This is an example illustrating the integration of SOS with 
MPI via TAU's plugin architecture.



Steps to build and run the example:

1.SOS_flow should be installed, compatibility with Python in SOS is not needed.
Python can be disabled with -DSOS_ENABLE_PYTHON=OFF

----- IMPORTANT: You can skip to step "2" if you use tau's options
-sos=download -soscomm={evpath,mpi,sockets}


Install SOS_flow using the following steps:
1-a.Instal EVPATH from:
https://www.cc.gatech.edu/systems/projects/EVPath/
1-b.Download SOS_flow from:
https://github.com/cdwdirect/sos_flow
1-c.Create two directories, one to build and another for the installation:
mkdir build
mkdir install
cd  build
1-d.Install SOS_flow(modify the paths as necessary):
cmake -DEVPath_DIR=../../EVPath \
	-DCMAKE_INSTALL_PREFIX=../install \
	-DSOS_CLOUD_SYNC_WITH_SOCKET=OFF \
        -DSOS_CLOUD_SYNC_WITH_MPI=OFF \
        -DSOS_CLOUD_SYNC_WITH_ZEROMQ=OFF \
        -DSOS_CLOUD_SYNC_WITH_EVPATH=ON \
	../sos_flow
------ IMPORTANT:
If you want to install SOS_flow without EVPath, you can use another communication methods,
like openmpi: 
cmake -DCMAKE_INSTALL_PREFIX=$SOS_INSTALL_DIR \
	-DSOS_CLOUD_SYNC_WITH_SOCKET=OFF \
        -DSOS_CLOUD_SYNC_WITH_MPI=ON \
        -DSOS_CLOUD_SYNC_WITH_ZEROMQ=OFF \
        -DSOS_CLOUD_SYNC_WITH_EVPATH=OFF \
	 ../sos_flow


2.TAU should be configured using the following options:
./configure -dwarf=download -bfd=download -pthread -mpi -sos=$SOS_INSTALL_PATH -pdt=$PDTOOLKIT_PATH 
If you skipped step 1., use -sos=download, the flag -soscomm allows to change communicators, MPI 
is used by default. The options are evpath, sockets and mpi.
./configure -dwarf=download -bdf=download -pthread -mpi -sos=download -soscomm=mpi -pdt=$PDTOOLKIT_PATH
------ IMPORTANT: To select a compiler, like intel, add the flags -pdt_c++=g++ -c++=icpc -cc=icc 
------ You do not need to recompile pdt, if it was compiled with g++, use -pdt_c++=g++
------ In this case python for SOS_flow will be disabled to increase compatibility.

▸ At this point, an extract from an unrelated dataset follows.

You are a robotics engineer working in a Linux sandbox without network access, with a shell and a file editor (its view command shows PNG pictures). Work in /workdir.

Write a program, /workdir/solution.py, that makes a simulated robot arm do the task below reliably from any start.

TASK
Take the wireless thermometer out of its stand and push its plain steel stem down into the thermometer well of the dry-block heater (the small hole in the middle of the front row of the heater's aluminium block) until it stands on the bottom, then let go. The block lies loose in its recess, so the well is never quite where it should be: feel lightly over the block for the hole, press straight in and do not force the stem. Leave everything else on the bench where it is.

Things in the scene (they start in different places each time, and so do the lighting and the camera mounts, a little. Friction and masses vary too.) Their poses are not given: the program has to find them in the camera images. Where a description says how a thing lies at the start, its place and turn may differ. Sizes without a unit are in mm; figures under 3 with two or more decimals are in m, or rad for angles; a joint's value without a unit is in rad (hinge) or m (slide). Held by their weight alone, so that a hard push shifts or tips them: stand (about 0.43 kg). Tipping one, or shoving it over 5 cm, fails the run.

You can also use sockets or evpath instead of mpi.

------ IMPORTANT:
You should add sos_flow binaries to your path:
export PATH=$PATH:$TAU/$architecture/sos/sos_flow_master/inst/bin/


3.Compile the matmult application with the provided Makefile using make.
make

------- IMPORTANT: before compiling, check the number of iterations in matmult.c:
* for simple-app* use a low number, i.e.: 10
* for simple-pycoolr.sh use a big number, i.e.: 100 to have time to select metrics,
and see how the values change.

4.Compile the report script with:
make report

5.First remove the files from previous executions and then load the SOS daemon with:
First load the enviromental variables of SOS and then clean the directory to remove
the data of previous executions:
source sosd.env.sourceme && make clean-sos
Now, execute SOS:
./simple-sosmpi1node.sh &
When the daemon is running, it will show you the Version, the machine it is being 
executed on and other information.

6.Once the daemon is running, execute your application with:
./simple-app-mpi1node.sh
After the application finishes, you should stop the report with control+c as
it doesn't know when the application ends, to stop the daemons you should execute:
     if you are using MPI as the communicator
	env SOS_CMD_PORT=22501 sosd_stop
     if you are using another communicator
	./simple_stop.sh




7.Also, it is possible to see how TAU metrics change over time in a GUI using 
pycoolr, to do this, execute the following command:
./simple-pycoolr.sh
and when pycoolr opens, you can select the metrics. The number after the metric 
name is the process number in which that counter is measured.
------ IMPORTANT: There is an sleep between the application executed with tau and
the execution of pycoolr, this sleep is important to give tau enough time to
publish the necessary data to know which metrics are available.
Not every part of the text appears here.